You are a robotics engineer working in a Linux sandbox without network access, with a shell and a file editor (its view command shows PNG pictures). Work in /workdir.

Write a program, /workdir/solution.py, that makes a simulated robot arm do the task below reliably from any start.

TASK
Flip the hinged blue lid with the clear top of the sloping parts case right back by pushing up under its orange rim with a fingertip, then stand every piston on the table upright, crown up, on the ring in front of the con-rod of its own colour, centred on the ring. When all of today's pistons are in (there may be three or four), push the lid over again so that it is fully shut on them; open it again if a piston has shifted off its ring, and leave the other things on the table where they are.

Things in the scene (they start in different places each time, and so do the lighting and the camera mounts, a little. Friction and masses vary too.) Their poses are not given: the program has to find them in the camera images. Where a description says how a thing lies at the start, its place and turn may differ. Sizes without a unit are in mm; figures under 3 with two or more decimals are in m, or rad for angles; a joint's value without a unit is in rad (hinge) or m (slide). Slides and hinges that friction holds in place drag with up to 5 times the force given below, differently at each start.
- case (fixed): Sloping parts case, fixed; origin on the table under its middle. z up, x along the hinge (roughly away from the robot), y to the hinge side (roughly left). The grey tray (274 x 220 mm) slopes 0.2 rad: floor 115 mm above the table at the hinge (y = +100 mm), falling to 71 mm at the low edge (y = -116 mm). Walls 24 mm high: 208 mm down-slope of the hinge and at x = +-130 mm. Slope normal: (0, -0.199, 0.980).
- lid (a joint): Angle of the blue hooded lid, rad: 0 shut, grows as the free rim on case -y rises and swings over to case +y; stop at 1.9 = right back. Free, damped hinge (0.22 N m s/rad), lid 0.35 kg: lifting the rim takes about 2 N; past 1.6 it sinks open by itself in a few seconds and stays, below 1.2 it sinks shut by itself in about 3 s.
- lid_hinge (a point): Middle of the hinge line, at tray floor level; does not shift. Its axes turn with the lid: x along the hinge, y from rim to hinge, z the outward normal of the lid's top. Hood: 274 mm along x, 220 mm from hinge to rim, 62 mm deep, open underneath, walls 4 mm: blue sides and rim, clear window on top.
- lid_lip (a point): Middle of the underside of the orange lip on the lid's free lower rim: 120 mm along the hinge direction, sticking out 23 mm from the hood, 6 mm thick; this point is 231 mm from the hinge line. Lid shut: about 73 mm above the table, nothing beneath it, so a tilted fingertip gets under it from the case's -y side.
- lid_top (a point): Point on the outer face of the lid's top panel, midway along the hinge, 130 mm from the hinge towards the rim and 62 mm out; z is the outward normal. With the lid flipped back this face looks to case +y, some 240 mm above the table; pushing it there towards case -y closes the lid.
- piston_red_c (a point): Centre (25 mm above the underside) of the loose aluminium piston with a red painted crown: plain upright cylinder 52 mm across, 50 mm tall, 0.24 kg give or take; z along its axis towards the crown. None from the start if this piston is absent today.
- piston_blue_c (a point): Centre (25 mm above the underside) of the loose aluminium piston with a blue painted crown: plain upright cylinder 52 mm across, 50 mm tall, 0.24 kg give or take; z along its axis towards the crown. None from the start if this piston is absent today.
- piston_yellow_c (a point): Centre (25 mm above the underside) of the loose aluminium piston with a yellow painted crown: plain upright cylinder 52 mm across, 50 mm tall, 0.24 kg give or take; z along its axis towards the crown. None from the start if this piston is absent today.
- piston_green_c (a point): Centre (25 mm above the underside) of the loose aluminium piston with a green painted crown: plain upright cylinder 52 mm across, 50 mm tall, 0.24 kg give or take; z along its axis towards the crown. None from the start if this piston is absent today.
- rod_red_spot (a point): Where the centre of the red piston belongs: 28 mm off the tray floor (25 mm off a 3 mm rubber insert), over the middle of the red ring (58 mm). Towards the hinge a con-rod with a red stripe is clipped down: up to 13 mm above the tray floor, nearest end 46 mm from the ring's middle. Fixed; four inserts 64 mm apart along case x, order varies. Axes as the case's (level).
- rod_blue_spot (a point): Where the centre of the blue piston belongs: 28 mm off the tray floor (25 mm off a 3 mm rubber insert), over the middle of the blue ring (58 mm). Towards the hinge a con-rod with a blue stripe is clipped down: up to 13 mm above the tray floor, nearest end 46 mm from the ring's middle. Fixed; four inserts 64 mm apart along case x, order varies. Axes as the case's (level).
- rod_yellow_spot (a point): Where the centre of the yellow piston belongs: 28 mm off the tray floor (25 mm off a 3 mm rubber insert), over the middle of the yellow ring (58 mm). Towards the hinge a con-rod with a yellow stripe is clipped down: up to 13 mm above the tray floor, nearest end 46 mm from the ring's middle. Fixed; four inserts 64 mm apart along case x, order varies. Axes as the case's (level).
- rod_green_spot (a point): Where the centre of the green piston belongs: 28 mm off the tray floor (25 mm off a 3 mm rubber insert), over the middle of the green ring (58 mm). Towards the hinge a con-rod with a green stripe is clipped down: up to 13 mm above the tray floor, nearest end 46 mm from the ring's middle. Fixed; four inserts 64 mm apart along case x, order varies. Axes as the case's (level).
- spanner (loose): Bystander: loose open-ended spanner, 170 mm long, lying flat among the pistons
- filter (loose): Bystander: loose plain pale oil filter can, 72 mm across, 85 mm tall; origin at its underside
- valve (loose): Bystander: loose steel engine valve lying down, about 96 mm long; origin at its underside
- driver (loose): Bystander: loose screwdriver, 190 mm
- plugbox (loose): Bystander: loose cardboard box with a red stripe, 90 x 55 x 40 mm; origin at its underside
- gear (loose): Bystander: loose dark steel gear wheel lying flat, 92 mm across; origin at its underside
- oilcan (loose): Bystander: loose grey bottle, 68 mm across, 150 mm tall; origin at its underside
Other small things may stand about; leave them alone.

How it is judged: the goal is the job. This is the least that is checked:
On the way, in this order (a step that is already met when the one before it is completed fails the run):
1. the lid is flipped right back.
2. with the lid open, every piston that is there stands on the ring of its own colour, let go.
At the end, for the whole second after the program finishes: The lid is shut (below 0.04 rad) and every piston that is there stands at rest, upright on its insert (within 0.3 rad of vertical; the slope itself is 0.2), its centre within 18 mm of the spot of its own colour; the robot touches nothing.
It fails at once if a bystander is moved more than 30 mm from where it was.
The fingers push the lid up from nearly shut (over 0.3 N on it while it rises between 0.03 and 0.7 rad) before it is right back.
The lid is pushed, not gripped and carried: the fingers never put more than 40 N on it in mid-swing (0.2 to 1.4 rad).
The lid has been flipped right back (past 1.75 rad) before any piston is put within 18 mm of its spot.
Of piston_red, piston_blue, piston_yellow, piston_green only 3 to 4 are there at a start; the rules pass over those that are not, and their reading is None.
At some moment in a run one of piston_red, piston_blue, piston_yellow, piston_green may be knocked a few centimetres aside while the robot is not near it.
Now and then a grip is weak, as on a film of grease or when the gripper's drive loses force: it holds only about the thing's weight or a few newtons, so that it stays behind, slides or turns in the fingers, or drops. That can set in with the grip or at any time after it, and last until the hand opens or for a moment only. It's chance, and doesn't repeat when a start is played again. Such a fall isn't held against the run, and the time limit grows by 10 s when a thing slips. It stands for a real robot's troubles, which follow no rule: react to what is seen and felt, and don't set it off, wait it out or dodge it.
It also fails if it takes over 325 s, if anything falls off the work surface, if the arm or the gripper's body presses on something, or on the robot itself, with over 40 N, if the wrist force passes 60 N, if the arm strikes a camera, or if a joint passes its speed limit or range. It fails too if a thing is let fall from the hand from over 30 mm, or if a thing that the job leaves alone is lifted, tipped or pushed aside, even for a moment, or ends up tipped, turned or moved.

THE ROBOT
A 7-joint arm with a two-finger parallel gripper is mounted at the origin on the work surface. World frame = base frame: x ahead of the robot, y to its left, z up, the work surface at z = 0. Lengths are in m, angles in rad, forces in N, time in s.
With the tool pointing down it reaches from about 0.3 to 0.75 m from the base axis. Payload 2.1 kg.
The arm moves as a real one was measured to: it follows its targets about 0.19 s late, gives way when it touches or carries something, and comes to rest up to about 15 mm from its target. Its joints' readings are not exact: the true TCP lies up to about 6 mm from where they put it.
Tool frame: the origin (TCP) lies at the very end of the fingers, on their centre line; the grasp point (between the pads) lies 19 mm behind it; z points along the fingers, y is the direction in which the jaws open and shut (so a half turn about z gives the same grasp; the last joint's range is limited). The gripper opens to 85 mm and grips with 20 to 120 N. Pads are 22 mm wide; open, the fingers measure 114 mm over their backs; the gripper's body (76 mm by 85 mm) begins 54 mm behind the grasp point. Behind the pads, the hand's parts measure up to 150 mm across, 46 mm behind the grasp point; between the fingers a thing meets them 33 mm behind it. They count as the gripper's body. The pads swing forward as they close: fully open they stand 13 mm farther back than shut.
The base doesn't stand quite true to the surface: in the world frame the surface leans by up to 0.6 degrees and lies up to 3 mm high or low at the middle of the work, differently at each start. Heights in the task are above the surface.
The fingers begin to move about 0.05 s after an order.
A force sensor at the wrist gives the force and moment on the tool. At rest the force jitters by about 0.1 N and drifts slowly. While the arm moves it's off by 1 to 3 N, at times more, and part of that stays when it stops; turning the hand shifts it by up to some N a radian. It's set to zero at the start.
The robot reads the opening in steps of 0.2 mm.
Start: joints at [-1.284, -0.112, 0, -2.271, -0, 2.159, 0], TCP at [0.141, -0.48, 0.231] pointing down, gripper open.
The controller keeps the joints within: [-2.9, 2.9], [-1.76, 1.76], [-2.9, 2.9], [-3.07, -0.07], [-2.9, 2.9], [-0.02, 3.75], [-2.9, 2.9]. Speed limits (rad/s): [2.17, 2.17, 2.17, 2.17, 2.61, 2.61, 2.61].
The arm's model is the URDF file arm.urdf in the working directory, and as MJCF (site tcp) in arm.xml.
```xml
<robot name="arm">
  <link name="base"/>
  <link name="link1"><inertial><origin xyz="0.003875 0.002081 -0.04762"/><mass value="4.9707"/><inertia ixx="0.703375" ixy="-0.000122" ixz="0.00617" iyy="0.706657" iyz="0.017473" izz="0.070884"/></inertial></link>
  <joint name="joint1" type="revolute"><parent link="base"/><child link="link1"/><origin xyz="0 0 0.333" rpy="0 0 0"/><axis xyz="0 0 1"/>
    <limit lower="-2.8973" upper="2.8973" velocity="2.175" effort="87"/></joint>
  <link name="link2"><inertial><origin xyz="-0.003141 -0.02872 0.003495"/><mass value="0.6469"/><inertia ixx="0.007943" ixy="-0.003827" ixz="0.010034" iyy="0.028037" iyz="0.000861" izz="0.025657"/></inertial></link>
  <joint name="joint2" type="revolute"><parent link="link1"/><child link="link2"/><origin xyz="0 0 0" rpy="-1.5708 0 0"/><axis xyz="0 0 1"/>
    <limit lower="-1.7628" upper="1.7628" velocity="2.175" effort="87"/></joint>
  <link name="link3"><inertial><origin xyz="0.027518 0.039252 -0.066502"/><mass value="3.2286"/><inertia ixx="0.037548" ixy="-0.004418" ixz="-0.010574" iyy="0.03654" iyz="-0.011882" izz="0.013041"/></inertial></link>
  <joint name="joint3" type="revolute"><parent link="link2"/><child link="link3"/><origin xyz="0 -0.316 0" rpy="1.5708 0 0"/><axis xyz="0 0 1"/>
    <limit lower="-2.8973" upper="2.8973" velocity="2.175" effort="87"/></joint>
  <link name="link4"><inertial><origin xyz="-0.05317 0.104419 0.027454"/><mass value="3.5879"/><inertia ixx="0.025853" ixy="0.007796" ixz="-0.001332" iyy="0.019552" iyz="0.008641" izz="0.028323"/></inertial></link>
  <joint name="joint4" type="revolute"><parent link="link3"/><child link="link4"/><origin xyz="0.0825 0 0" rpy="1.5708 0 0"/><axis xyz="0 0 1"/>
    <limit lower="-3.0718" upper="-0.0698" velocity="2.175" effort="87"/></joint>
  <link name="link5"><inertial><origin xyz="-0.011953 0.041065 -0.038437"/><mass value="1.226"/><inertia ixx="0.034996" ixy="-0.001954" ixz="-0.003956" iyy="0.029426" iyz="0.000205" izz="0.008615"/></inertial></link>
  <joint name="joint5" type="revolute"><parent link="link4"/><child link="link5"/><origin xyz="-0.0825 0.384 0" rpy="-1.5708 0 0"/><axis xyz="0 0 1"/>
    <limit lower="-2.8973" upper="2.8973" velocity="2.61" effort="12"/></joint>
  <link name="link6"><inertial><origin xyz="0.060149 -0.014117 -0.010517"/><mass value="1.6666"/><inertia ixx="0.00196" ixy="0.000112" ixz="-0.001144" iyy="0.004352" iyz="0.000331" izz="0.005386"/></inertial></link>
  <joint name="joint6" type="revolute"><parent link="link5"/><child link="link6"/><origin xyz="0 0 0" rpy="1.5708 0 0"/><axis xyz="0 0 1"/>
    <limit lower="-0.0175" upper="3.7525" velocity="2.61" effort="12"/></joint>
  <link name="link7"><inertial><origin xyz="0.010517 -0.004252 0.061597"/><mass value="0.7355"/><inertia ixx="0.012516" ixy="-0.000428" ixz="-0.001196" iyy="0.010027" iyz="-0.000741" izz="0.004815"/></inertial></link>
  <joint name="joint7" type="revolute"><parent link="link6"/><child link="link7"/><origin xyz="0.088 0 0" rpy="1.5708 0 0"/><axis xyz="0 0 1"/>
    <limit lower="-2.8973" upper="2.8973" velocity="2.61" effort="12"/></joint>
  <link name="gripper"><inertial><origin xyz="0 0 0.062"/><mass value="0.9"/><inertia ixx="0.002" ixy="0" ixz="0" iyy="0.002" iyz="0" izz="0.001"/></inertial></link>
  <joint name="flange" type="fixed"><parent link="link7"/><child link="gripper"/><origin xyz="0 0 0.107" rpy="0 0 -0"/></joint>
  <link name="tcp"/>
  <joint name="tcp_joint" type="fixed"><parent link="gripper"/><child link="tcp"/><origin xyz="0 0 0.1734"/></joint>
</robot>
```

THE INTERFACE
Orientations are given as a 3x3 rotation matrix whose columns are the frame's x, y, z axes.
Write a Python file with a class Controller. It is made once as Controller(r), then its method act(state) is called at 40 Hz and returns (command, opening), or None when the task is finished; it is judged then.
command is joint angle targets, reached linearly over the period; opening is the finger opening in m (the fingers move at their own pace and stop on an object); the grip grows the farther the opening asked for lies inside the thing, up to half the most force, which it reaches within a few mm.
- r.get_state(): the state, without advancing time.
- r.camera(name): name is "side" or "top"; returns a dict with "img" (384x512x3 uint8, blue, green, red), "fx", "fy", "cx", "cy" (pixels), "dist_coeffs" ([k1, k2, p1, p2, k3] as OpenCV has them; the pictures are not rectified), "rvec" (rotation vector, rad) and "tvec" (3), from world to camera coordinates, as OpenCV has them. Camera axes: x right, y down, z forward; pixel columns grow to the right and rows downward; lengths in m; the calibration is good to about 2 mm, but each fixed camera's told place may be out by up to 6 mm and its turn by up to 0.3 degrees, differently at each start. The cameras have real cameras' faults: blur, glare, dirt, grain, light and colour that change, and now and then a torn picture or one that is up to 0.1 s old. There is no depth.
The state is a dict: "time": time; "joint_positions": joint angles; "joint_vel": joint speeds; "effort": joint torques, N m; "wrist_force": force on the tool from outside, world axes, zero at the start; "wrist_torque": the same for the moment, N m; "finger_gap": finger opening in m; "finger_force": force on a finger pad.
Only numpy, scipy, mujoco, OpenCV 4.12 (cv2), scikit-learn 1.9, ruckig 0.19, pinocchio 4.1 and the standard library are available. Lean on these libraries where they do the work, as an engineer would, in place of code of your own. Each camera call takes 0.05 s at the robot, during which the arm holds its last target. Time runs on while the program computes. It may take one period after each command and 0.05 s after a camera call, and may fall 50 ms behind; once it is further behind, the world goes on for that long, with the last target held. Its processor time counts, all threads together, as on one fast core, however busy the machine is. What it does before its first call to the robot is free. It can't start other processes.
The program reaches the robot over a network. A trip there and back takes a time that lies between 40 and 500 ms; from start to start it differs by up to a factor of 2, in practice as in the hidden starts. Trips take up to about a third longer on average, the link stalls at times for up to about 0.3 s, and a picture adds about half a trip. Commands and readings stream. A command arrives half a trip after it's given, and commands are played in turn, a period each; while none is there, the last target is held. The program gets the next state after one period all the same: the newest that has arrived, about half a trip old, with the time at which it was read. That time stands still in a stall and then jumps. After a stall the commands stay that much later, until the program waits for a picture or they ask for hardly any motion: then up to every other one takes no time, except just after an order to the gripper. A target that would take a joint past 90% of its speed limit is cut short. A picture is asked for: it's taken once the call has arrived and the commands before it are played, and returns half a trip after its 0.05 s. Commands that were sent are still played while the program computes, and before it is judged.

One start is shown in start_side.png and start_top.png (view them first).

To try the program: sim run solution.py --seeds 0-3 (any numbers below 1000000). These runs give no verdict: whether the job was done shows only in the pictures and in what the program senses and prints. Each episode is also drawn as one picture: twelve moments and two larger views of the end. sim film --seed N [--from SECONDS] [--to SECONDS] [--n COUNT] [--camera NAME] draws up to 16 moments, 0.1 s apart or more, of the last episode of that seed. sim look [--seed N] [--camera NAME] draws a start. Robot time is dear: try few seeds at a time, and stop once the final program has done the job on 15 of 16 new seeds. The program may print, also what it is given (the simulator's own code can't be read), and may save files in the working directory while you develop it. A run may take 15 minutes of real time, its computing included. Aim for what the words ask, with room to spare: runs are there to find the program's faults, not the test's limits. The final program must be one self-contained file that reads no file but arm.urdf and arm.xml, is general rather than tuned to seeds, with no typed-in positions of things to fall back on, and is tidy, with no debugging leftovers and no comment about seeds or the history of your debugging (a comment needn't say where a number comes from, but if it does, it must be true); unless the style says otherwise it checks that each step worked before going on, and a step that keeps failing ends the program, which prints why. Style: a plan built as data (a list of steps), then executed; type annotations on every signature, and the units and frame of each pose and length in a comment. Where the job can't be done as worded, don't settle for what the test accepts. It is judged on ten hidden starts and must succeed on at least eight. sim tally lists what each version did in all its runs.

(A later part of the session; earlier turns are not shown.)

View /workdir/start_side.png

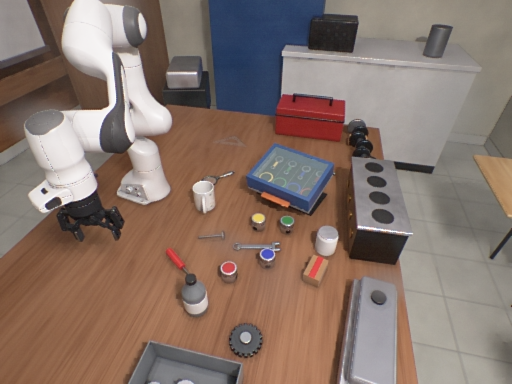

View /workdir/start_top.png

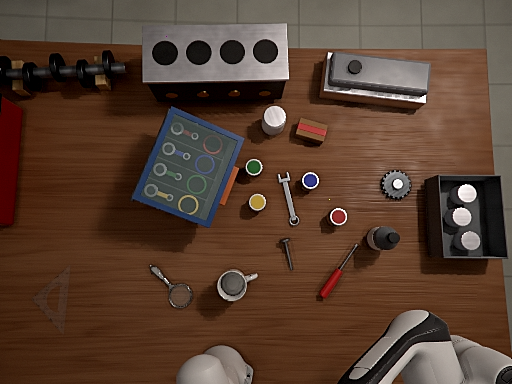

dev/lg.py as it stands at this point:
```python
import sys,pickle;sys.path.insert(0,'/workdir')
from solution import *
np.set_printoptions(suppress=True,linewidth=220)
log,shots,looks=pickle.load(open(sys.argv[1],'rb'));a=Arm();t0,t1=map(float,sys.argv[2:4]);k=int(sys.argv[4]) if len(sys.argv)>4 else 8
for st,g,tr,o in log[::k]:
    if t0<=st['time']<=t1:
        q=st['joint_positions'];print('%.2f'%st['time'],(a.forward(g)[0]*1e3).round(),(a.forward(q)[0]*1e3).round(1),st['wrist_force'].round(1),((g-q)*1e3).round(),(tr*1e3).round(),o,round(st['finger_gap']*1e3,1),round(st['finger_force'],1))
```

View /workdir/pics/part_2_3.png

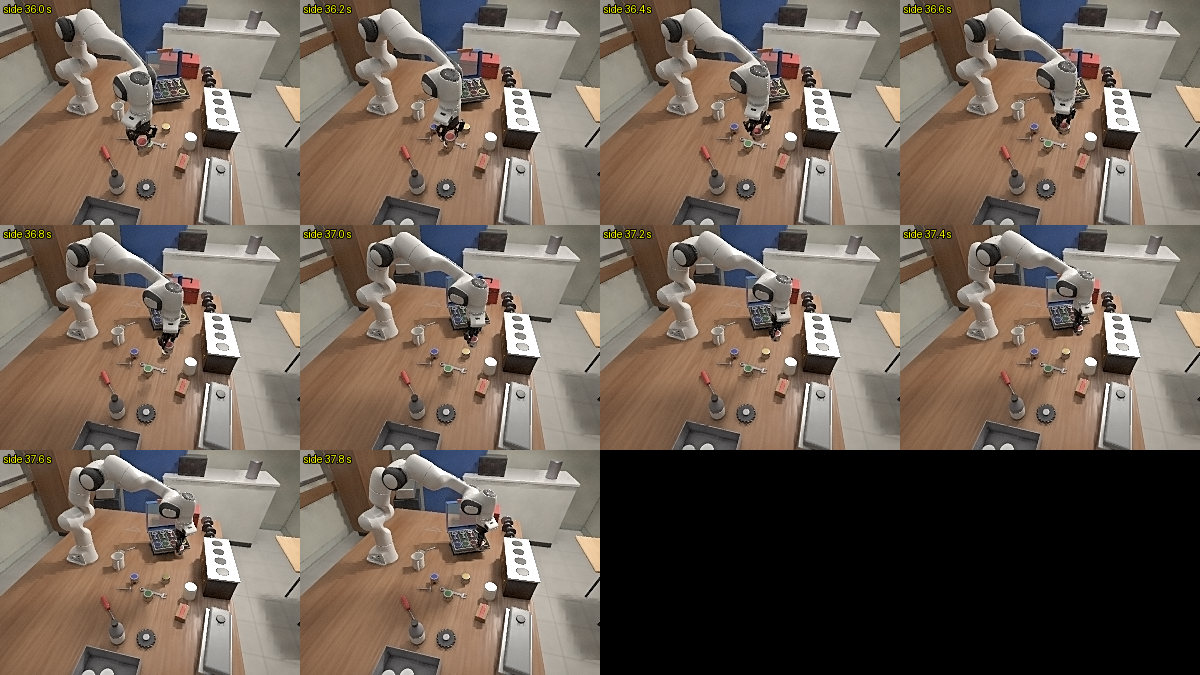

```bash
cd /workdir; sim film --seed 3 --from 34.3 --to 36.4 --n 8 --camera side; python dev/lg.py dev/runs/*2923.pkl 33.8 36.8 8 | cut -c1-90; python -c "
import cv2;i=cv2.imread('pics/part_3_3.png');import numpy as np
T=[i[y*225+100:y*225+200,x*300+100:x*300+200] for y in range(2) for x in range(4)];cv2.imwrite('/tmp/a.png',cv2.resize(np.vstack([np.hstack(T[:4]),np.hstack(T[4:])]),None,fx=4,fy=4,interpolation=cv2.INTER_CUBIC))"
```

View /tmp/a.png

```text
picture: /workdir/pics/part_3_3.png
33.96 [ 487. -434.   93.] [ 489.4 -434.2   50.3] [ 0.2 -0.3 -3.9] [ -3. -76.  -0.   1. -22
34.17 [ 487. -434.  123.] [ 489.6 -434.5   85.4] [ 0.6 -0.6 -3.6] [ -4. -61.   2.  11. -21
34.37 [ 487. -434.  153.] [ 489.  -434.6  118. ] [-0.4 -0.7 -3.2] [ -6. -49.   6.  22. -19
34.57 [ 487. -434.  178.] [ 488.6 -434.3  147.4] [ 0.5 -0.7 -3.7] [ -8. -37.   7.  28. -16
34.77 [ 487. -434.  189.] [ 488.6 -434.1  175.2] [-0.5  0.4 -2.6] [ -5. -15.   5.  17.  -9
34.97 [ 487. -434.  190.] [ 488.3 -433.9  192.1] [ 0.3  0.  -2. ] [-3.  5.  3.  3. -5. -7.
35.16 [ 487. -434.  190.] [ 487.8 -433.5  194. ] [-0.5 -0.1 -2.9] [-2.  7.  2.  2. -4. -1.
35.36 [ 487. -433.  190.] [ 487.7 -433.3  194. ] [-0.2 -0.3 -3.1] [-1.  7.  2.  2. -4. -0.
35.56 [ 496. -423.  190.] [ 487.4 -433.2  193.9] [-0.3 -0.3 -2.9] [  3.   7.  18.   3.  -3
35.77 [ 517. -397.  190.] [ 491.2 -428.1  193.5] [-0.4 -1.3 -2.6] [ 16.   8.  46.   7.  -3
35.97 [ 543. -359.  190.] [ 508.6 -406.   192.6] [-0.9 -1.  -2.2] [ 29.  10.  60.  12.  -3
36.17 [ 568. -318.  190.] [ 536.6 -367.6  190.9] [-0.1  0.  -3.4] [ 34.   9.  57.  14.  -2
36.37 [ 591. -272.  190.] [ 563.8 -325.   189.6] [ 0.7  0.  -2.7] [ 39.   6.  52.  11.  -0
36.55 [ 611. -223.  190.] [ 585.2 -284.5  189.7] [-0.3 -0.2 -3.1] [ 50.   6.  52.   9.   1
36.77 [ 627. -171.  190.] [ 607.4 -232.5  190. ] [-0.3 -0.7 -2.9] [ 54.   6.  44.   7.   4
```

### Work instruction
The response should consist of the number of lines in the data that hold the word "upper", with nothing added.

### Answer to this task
7